Senin, 01 September 2014

Alamat Palsu?


“Takut, gelisah, terharu, dan sedih,” kiranya begitulah gambaran saya ketika pertama kali naik travel di tahun 2010 lalu. Pergi mendadak demi mengurus nilai kuliah yang tak keluar, padahal saat itu saya sedang mengambil program kursus di Pare, Kediri. Tak tanggung-tanggung, saya naik travel di malam hari seorang diri untuk jarak yang lumayan jauh Kediri-Semarang yang memakan waktu sekitar 7 jam lamanya. Ngapain takut, toh banyak penumpang lain? Ini dia masalahnya, semua penumpang di mobil itu adalah pria kecuali saya, mereka juga sepertinya rombongan. Perasaan lega mulai saya rasakan ketika sang supir menaikkan seorang penumpang di tengah jalan yang merupakan seorang ibu. Kebetulan keesokan harinya saya ulang tahun. Tiba-tiba ayah saya menelepon untuk mengucapkan selamat ketika saya masih dalam perjalanan. Sms pun berdatangan dari teman-teman saya. Terharu rasanya mendengar dan membaca pesan-pesan mereka saat saya dalam kondisi yang tidak nyaman.
Itu adalah salah satu cerita ketika saya berpergian. Saya mungkin termasuk orang yang sering berpergian, sebagian karena memang disengaja namun tak jarang juga saya pergi secara mendadak. “Kamu enak ya mba, sering pergi-pergi terus jalan-jalan”, seorang teman berkata kepada saya. Dalam hati saya berpikir, enak sih enak jalan-jalannya tapi sebenarnya jalan-jalan bukanlah tujuan utama saya, itu cuma pintar-pintarnya saya saja menyelipkan jalan-jalan sebagai tujuan sampingan dengan tetap memanaje waktu dan  meminimkan anggaran. Belum lagi tak selalu perjalanan saya semulus dengan yang saya harapkan, tak jarang saya jatuh sakit setelah kembali ke rumah karena biasanya sekali pergi saya akan pergi ke beberapa kota sekaligus dan sekali menganggur ya memang benar-benar di rumah. Ada juga beberapa pengalaman menarik yang pernah saya alami yang tentunya memberi kesan tersendiri bagi saya seperti beberapa pengalaman lainnya yang akan saya ceritakan di sini.

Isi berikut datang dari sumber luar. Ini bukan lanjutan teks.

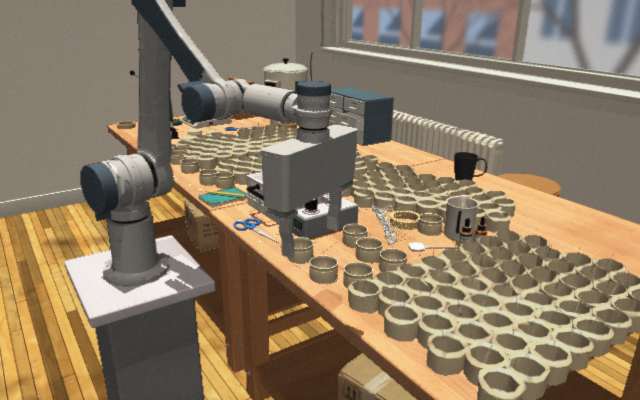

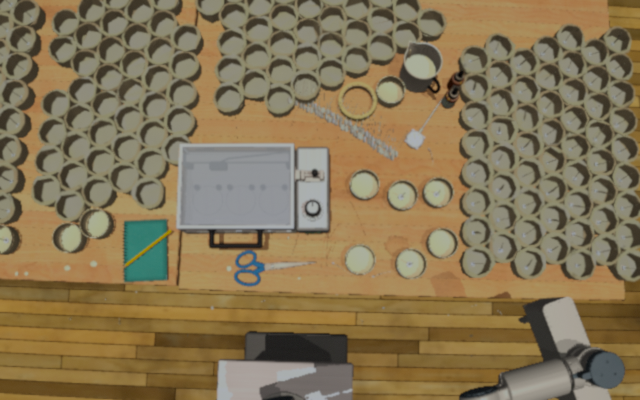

“Penghuni Baru atau Penyelundup,” mungkin kata-kata itu sempat terlintas dalam pikiran teman-teman sekos dan ibu kos teman saya beberapa waktu lalu ketika saya pergi ke Yogya. Secara, saya menginap di kamar si Fefri sedangkan si Fefri sedang mudik. Trus kok saya bisa masuk? Nah, begini kronologinya. Saya harus ke Yogya secara mendadak untuk mengikuti tes di sebuah perguruan tinggi. Sebelumnya saya sudah ke kota ini beberapa kali dan selalu menginap di kosnya si Fefri. Sebelumnya Fefri sekamar dengan Kiki, ketika saya datang, kami pun jadi bertiga sekamar. Pada kedatangan saya kali ini si Fefri tengah mudik dan si Kiki sudah pindah kos dan pada waktu yang bersamaan keluarganya juga datang mengunjunginya. Sebenarnya ada seorang lagi yang saya kenal di Yogya, Eva namanya, dia adalah keponakan Fefri. Hanya saja dia tinggal di pondok dan tak bisa menerima tamu yang menginap. Saya sempat bingung, menginap di hotel rasanya tidak mungkin karena saya di Yogya bukan sehari dua hari tetapi satu minggu, kebayangkan berapa biaya yang harus saya keluarkan kalau saya harus menginap di hotel. Maklumlah, saya belum memperoleh pekerjaan sehingga saya juga harus mengirit pengeluaran seminim mungkin. Fefri pun menyarankan agar saya menginap saja di kosnya. Saya pun akhirnya mengambil langkah ini. Si Kiki menyambut kedatangan saya dan mengantarkan saya masuk ke kamar kosnya si Fefri. Setelah itu dia pun meninggalkan saya. Kosnya Fefri ini sangat sepi sekali, hanya ada 4 orang yang ngekos yang sangat jarang sekali berada di kos. Jadilah sehari-hari saya sendiri. Untuk bertahan hidup saya memasak sendiri di dapur dengan memanfaatkan bahan-bahan makanan yang tersedia di kulkas yang sempat dibeli Fefri sebelum ia mudik. Sedangkan Eva, ia bersedia mengantar saya wira-wiri selama saya di Yogya, kebetulan dia juga sudah libur kuliah. Selama saya berada di sana, awalnya hanya teman-teman kos Fefri saja yang tahu. Naasnya, pas hari terakhir saya tidak bisa membuka pintu garasi dan minta tolong sama ibu kosnya, disitulah si ibu kos tahu keberadaan saya. Saya kira si Fefri/Kiki sudah bilang sama si ibu tapi sepertinya belum karena si ibu malah menginterogasi saya. Untungnya saja hari itu saya terakhir di yogya dan keesokan harinya saya pun capcus dari rumah kos itu. Hihi….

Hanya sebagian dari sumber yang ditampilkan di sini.